Luís Pais Antunes
Luís Pais Antunes 26 de março de 2018 às 21:44

Uma guinada na direção errada

Boa ou má, a precariedade não se combate por decreto, nem com taxas acrescidas, seja em Portugal, seja em qualquer outra parte do mundo.

Indiferente ao rumo que os nossos principais parceiros vão trilhando, o Governo português anunciou uma inversão de marcha na regulação do mercado de trabalho. Fá-lo ao arrepio do movimento que Espanha, França, Itália e Alemanha - para dar apenas alguns exemplos - vêm percorrendo e sabendo por antecipação que o único efeito real e visível será o de tornar a vida mais difícil às empresas, aos trabalhadores e aos desempregados.

 

Sob a capa do combate à precariedade, lança-se mais uma taxa (estou curioso para saber qual será a receita efetiva que ela virá a gerar…) e limita-se a duração máxima dos contratos a termo e os fundamentos para a sua celebração, bem como o número de renovações dos contratos de trabalho temporário. Pelo caminho, acaba-se com o recurso ao banco de horas individual por acordo entre o empregador e os trabalhadores, remetendo a sua definição para a negociação coletiva.
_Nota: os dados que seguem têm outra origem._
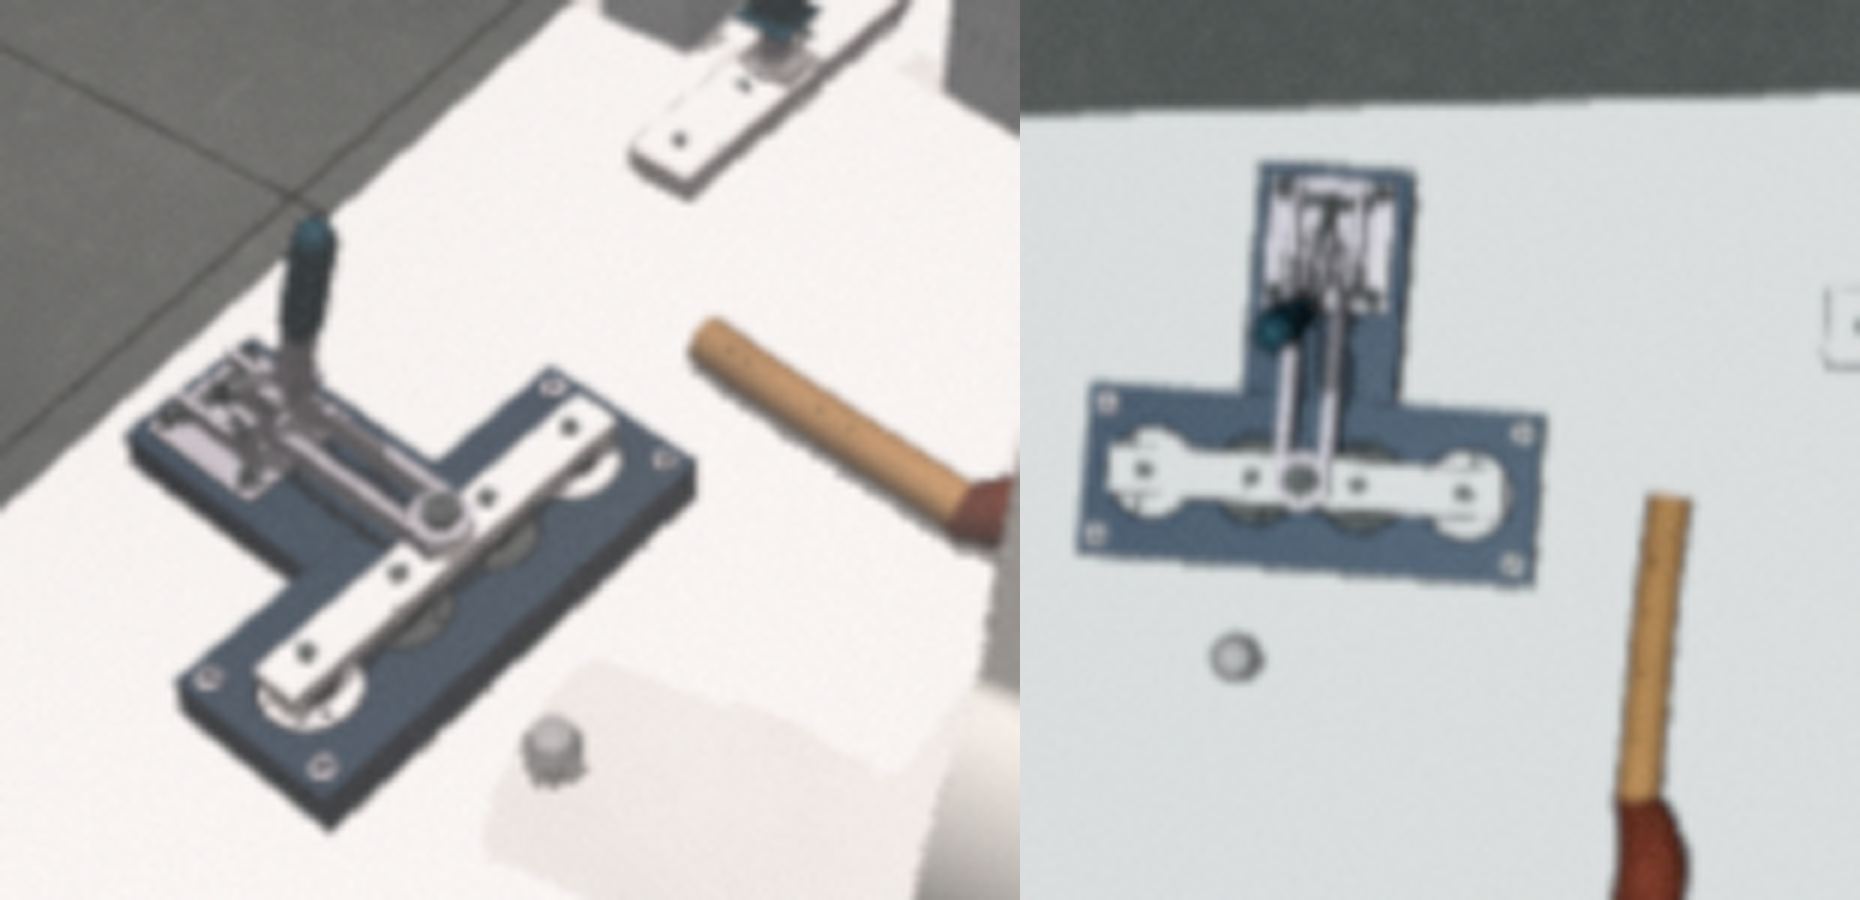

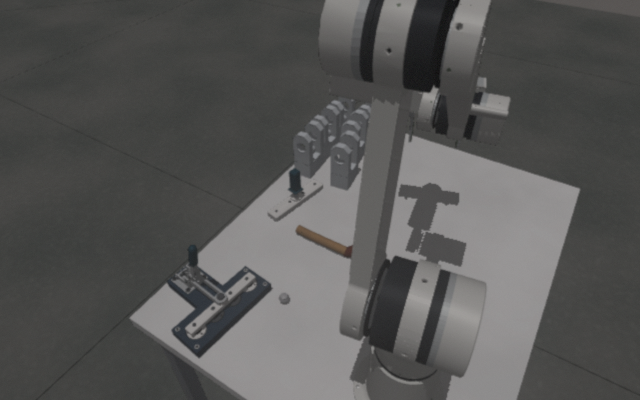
Por outras palavras, a possibilidade de ajustar o período normal de trabalho aos ciclos da economia e ao interesse comum da empresa e do trabalhador volta a ser matéria para discutir à mesa das negociações entre "patrões e sindicatos" juntamente com os demais temas que por lá se "arrastam", por vezes anos a fio.

 

Além de satisfazer alguns egos mais à esquerda, as medidas agora anunciadas com pompa e circunstância pouco ou nada resolvem e não vão alterar de forma significativa os ditos níveis de precariedade. No limite, tornarão mais complicado o acesso dos jovens e dos desempregados ao mercado de trabalho e dificultarão a organização das empresas e a sua adaptação às necessidades da procura.

 

Boa ou má, a precariedade não se combate por decreto, nem com taxas acrescidas, seja em Portugal, seja em qualquer outra parte do mundo. Num mundo que circula a grande velocidade e em que a competição nos obriga a estar sempre preparados para nos adaptarmos, pretender que seja a realidade a adaptar-se à nossa vontade é uma iniciativa votada ao fracasso.

 

O problema do mercado de trabalho em Portugal não é esse. Foi, é e, pelos vistos, continuará a ser demasiada desigualdade e demasiada rigidez. Trabalhadores com contratos sem termo e elevada proteção formal, lado a lado com trabalhadores com contratos a termo (só "protegidos" durante a vigência do contrato) e trabalhadores "informais", enquadrados num regime de prestação de serviços, não obstante estarem, de facto, numa relação jurídica de trabalho subordinado (os chamados "falsos recibos verdes").

 

Os primeiros apenas podem ser objeto de despedimento individual em situações devidamente tipificadas e exigentes. Mas o despedimento coletivo é relativamente pouco exigente, quando comparado com regimes similares aplicáveis noutros ordenamentos jurídicos.

 

Já para os segundos - os trabalhadores "informais" - o despedimento é livre. Sob a capa de um igualitarismo formal, a lei laboral é discriminatória: permite um tratamento diferenciado de realidades idênticas e trata de forma idêntica situações claramente distintas.

 

Em vez de tentar parar o vento com as mãos faríamos bem melhor em adotar um regime simplificado para as microempresas (a exemplo da Alemanha) com liberdade de cessação dos contratos de trabalho, exceto em situações devidamente tipificadas (proteção da maternidade, pessoas com deficiência, etc.) e redução substancial das obrigações de registo e de reporte. Paralelamente, deveríamos limitar o recurso à contratação a termo e estabelecer a regra de que os contratos de trabalho devem ser celebrados por tempo indeterminado permitindo a sua cessação por motivos de mercado, estruturais ou tecnológicos em moldes idênticos ao da legislação alemã, com pré-aviso variável em função da antiguidade do trabalhador e compensação majorada em caso de não impugnação judicial.